The platform supports multiple development paths. Brands can use ready-to-market OEM solutions, add AI to existing products or build custom toys around their own characters. Plush toys, robots, educational tools and wearables can all become AI-powered toys without changing their physical design.

Because these products are made for children and families, safety is built in. Tuya’s system includes parental controls, conversation history review and content management. It supports standards such as GDPR and CCPA with encryption and data localization.

From a business standpoint, Tuya’s pitch is speed and scale. The company says its AI toy infrastructure can cut development time by more than half and reduce R&D costs by up to 50 percent. Its AIoT network spans over 200 countries and supports more than 60 languages, making global deployment of AI toys easier.

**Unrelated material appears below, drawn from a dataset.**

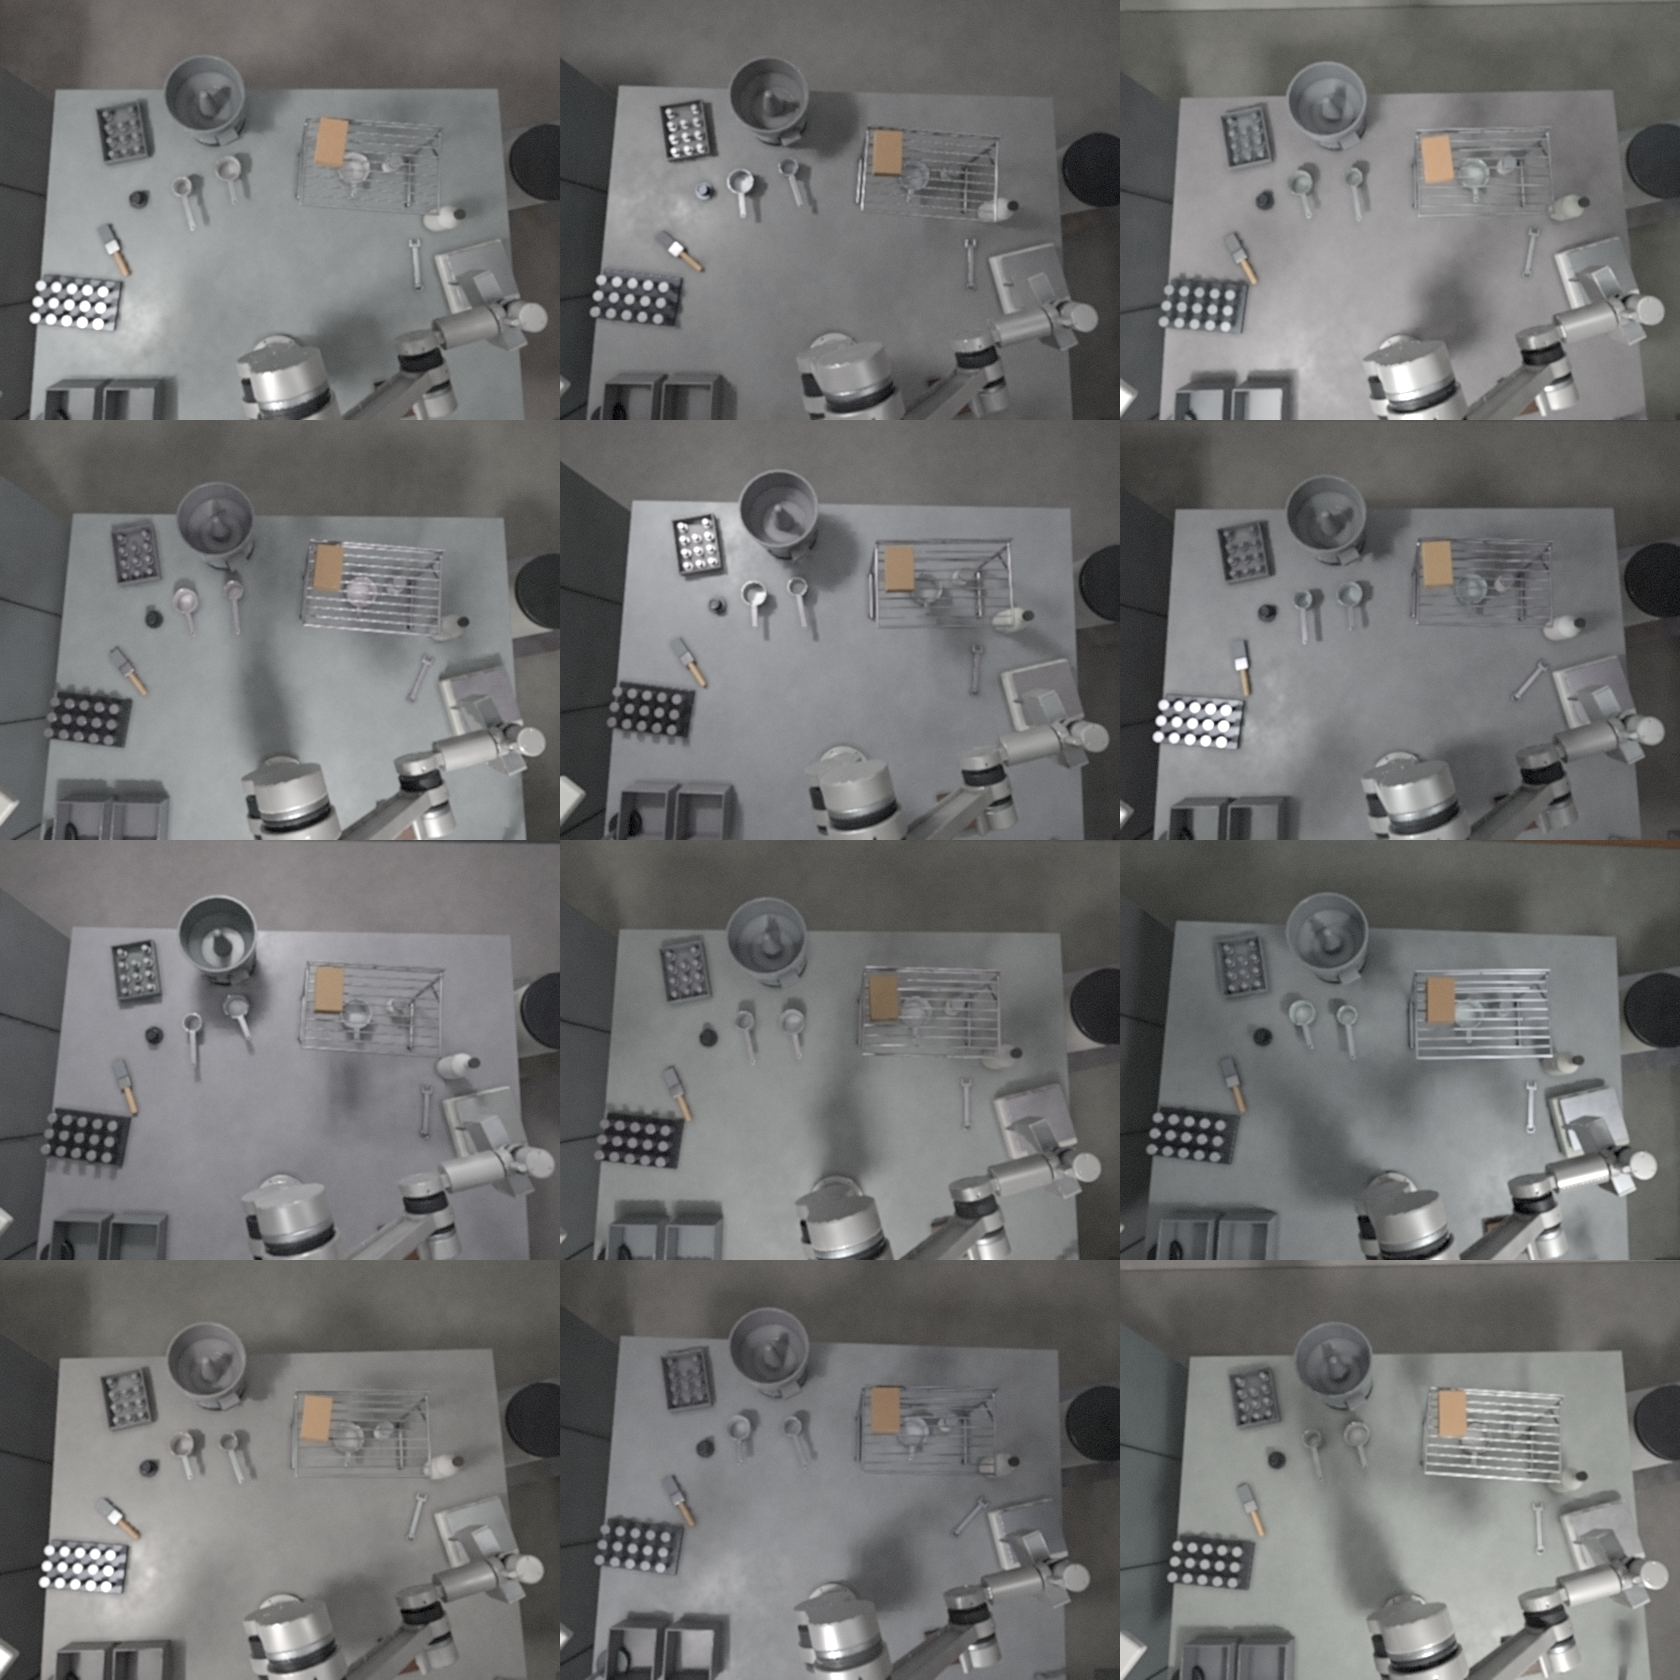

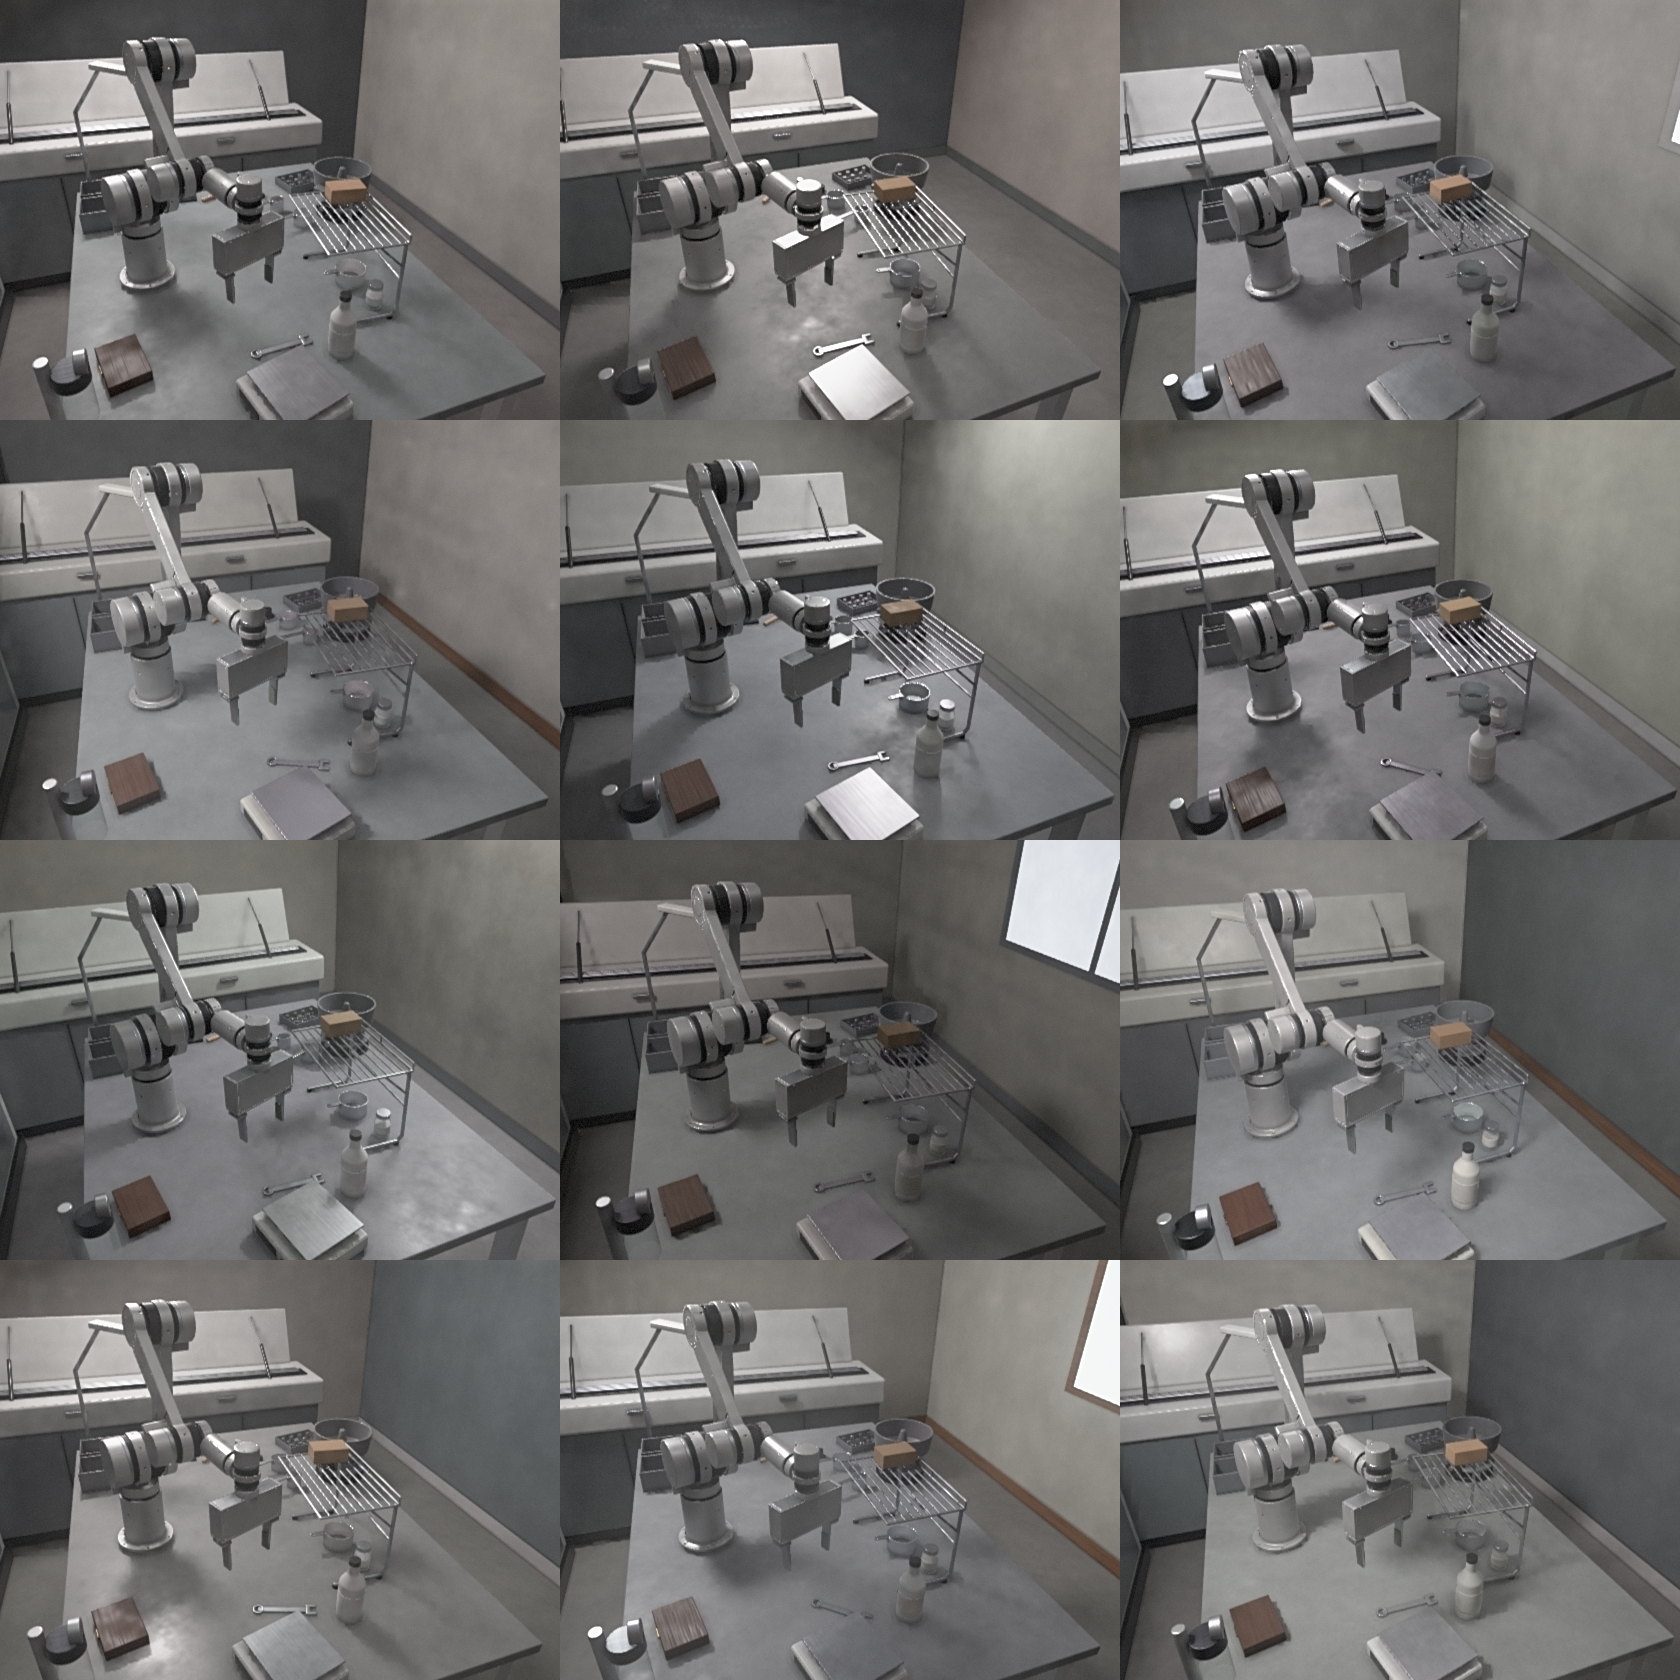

What emerged at Spielwarenmesse 2026 was not just a lineup of smart gadgets, but a clear shift in the category. AI toys are evolving into emotionally aware systems that talk, listen, remember and adapt. Their value lies not in sounding clever, but in fitting naturally into everyday life.

The fair did not present AI toys as a distant future. It showed them as products already entering the mainstream. The real question now is not whether toys will use AI, but how carefully that intelligence is designed for children.